Era preciso vencer, e isso o Grêmio conseguiu. Fez 2 a 0 no Palestino e parte agora para a decisão pela vaga contra o City Torque, na próxima terça-feira (26), na Arena. Mas fica um recado. Se jogar no mesmo nível apresentado contra os chilenos, será com sofrimento.
Só a vitória classifica o Grêmio de forma direta. E o que se viu na Arena foi o mesmo dos últimos jogos: um time com problemas de mecânica, buracos no meio e que permitiu ao Palestino criar problemas e rondar sua área por quase toda a noite.
Mesmo com suas limitações, os chilenos tiveram espaço e articularam até o ataque. Fracassaram por causa da imperícia dos seus atacantes e de Weverton, outra vez com intervenções.
Pontos de atenção
Castro tirou um dos zagueiros, repôs um extrema, mas manteve a dupla de volantes com Noriega e Pérez. Com eles, está mais do que evidente de que o Grêmio carece de velocidade para encurtar espaços dos meio-campistas adversários e de capacidade de jogo criativo.
Como Amuzu e Enamorado jogam abertos e os laterais Pavón e Pedro acabam não vindo por dentro, o Grêmio fica com um buraco no meio, tanto quando ataca quanto na fase defensiva. Luís Castro tentou alterar isso mexendo no meio. Trocou Pérez por Riquelme e passou do 4-2-3-1 para um 4-1-4-1. Pouco se alterou. Tiaguinho, que era até cogitado para começar, acabou preterido. E essa é uma questão ainda pendente no Grêmio.

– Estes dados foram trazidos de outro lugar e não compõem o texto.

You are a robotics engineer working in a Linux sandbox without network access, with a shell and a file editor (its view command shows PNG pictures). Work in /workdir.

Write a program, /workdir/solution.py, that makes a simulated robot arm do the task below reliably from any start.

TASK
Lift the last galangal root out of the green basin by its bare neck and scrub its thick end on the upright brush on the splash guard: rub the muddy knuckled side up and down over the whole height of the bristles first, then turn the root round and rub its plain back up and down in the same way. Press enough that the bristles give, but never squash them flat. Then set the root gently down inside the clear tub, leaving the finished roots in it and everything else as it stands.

Para sábado (23), contra o Santos, é possível que Castro tenha a volta de Arthur, o que coloca luz no meio-campo e mais lucidez e preenchimento de espaços. Porém, sem ele, a solução não pode estar em Noriega e Pérez.
Pontos positivos
A noite fria, apesar do futebol pouco empolgante, teve boas novas. Braithwaite fez gol, deu movimentação e mostrou, outra vez, que a disputa pelo comando do ataque está aberta. Luis Eduardo e Viery formaram uma dupla de zaga veloz e agressiva. O Grêmio conta com dois zagueiros acima da média e que, podem apostar, logo veremos em grandes jogos na Europa.
Mec, embora tenha perdido um gol, segue em evolução contínua. Por fim, Pavón, depois de 15 meses, voltou a marcar gol. Um golaço, aliás. Merecia. Ele já havia participado do primeiro. O Grêmio descobriu no atacante em desgraça uma boa solução para a lateral. Há pontos para ele corrigir, mas a parada da Copa pode fazer com que Pavón termine seu curso de lateral e assuma uma posição que faz três anos não tem dono na Arena.